9 years, 8 months ago.

Is LocalFileSytem working on Nucleo L053R8 ?

Hi,

I cannot succeed building a code using LocalFileSystem on a Nucleo L053R8 ? Same code compiles on a original mbed platform. "mbed.h" is included, and "LocalFileSystem" is recognized by the helping popup system as well.

Is that not implemented yet ? Or is there another reason that prevent code to build ?

Error is : Error: Identifier "LocalFileSystem" is undefined in "main.cpp", Line: 6, Col: 2

Thanks. Matt

1 Answer

9 years, 8 months ago.

LocalFileSystem only works on the original couple of mbed devices, they had an extra flash chip that could be used for storage. This isn't very well documented and catches a lot of people out.
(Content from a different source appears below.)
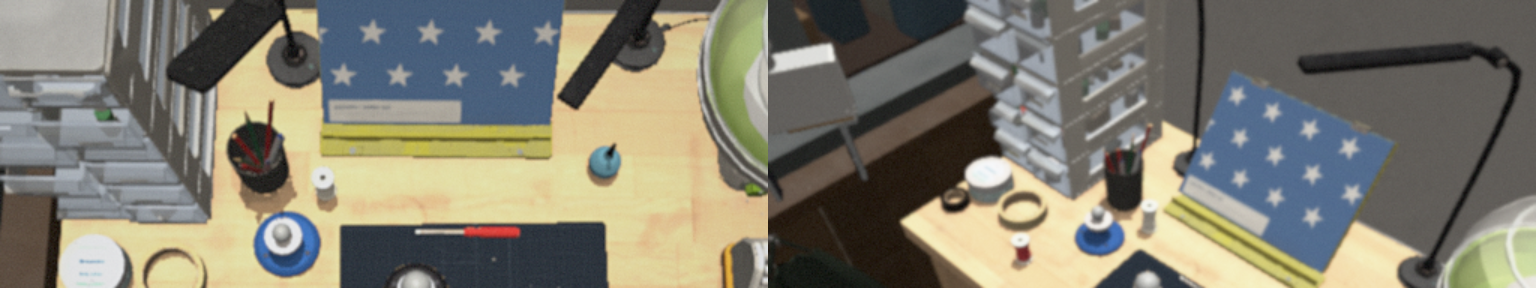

For other platforms you need to add something extra to get a file system, the simplest options are normally either to use an SD card or a serial flash/EEPROM part connected to a couple of the pins, libraries exist for either option. Or you could use a USB drive connected to the CPU USB host interface but that is probably a little more work.

Accepted Answer

I was actually confused by the board description saying : "Mass storage (USB Disk drive) for drag'n'drop programming" Thus I deducted that there should be some mass storage memory that I can use. Am I wrong ? Or the mass storage is emulated and the binary is actually directly written on the µC Flash memory ?

posted by Matthieu R. 13 Aug 2014

Exatly what happens depends on the platform used, I don't know yours well enough to give specifics.

On the original mbed the code was copied to an external flash device and then when next reset the new code was copied to the main CPU and run. The code being used and any old versions remained visible on the USB drive until you deleted them. The LocalFileSystem made use of the same flash storage, this had the down side that when the mbed had a file open the USB drive would vanish from the PC since only one device could access the flash at a time.

Some of the other mbed platforms program the new code immediately while others have just enough space to hold the new version (possibly in RAM rather then flash) until you hit reset at which point they reprogram the main CPU.

The description is correct but a little misleading, it has drag and drop programming, Mass storage is simply the name of the USB profile used, it doesn't require any user usable storage space.